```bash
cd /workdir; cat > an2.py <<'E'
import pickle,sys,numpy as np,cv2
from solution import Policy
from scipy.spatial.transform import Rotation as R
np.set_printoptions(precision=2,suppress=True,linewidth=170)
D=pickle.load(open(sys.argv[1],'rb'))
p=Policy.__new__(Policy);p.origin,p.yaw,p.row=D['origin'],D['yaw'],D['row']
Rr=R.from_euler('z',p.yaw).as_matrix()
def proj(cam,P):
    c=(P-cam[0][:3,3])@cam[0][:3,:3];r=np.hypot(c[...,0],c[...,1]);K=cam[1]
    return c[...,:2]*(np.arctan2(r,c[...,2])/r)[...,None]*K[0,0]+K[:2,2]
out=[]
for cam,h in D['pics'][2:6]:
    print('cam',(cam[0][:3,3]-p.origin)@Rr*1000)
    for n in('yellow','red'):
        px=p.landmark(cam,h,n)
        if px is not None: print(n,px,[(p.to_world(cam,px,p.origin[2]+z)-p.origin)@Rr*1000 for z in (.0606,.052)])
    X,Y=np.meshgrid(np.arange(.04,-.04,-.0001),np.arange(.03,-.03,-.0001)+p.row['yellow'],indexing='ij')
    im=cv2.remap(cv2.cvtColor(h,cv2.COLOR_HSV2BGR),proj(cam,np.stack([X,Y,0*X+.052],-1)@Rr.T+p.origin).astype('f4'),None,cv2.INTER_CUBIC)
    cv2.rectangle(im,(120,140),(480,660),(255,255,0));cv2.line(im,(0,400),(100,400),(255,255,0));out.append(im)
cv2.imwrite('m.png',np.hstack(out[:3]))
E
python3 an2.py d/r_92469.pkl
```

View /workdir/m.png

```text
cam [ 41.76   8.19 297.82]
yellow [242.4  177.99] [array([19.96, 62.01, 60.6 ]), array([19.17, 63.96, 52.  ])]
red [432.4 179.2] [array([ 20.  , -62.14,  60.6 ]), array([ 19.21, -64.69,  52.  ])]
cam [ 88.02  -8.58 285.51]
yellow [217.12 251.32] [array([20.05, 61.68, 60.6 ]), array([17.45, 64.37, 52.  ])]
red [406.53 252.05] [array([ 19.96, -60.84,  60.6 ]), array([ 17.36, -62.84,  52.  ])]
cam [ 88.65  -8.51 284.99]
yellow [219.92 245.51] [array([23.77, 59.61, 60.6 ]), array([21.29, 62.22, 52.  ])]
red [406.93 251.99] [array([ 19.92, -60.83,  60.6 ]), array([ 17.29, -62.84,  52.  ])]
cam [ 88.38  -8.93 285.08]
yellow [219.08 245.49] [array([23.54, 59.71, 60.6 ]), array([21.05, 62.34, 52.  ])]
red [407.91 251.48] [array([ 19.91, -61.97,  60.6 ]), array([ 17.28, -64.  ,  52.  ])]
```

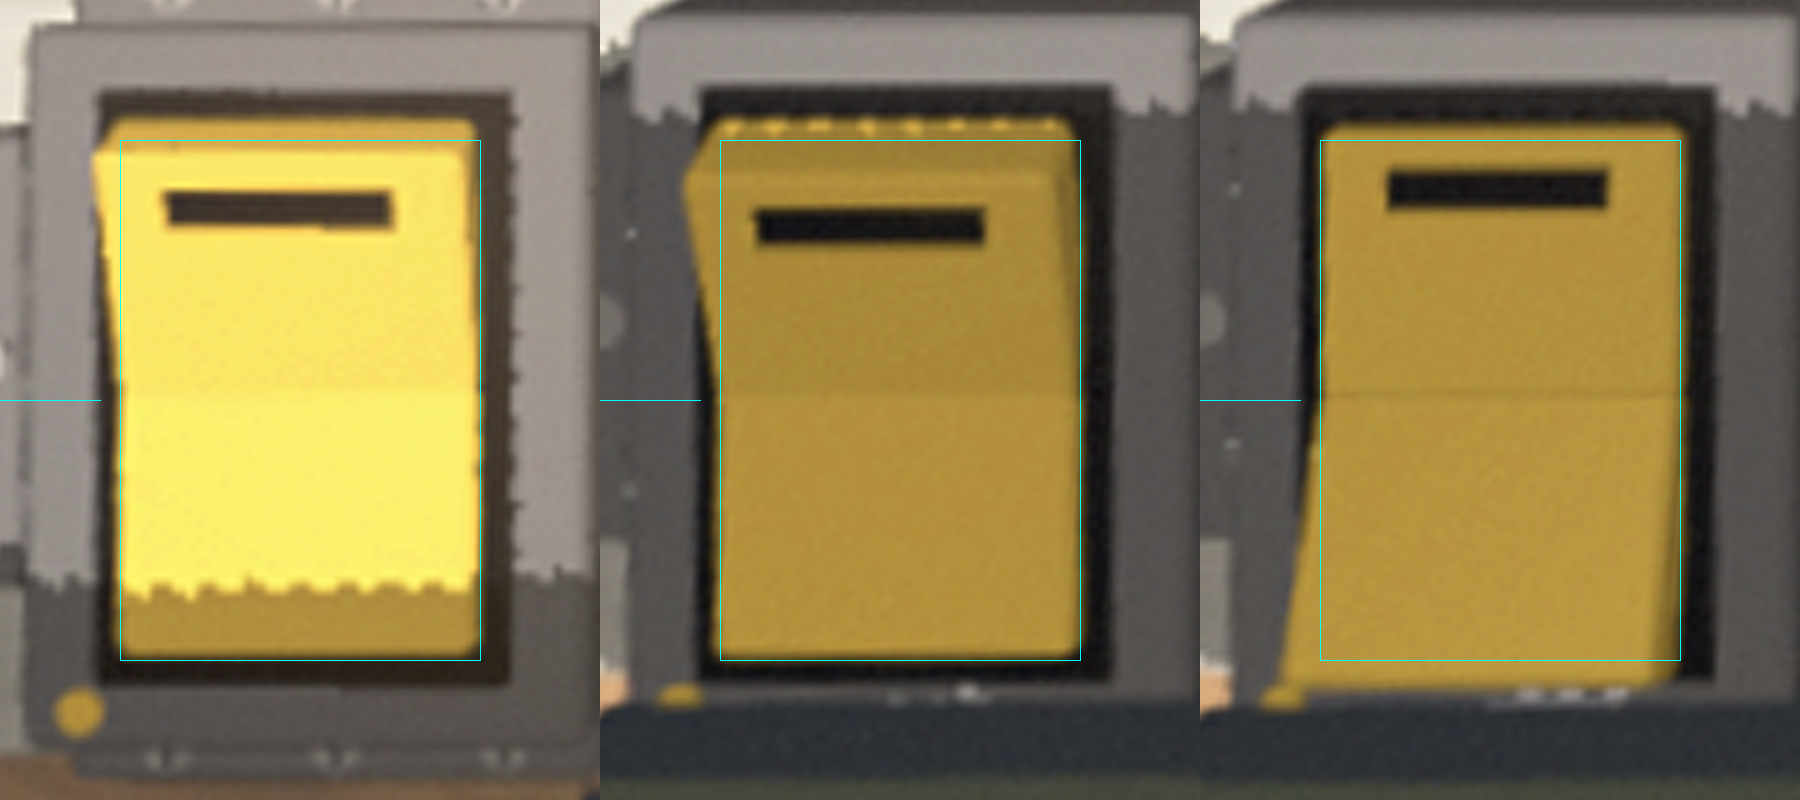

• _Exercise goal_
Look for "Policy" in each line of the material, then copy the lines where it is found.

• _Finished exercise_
from solution import Policy
p=Policy.__new__(Policy);p.origin,p.yaw,p.row=D['origin'],D['yaw'],D['row']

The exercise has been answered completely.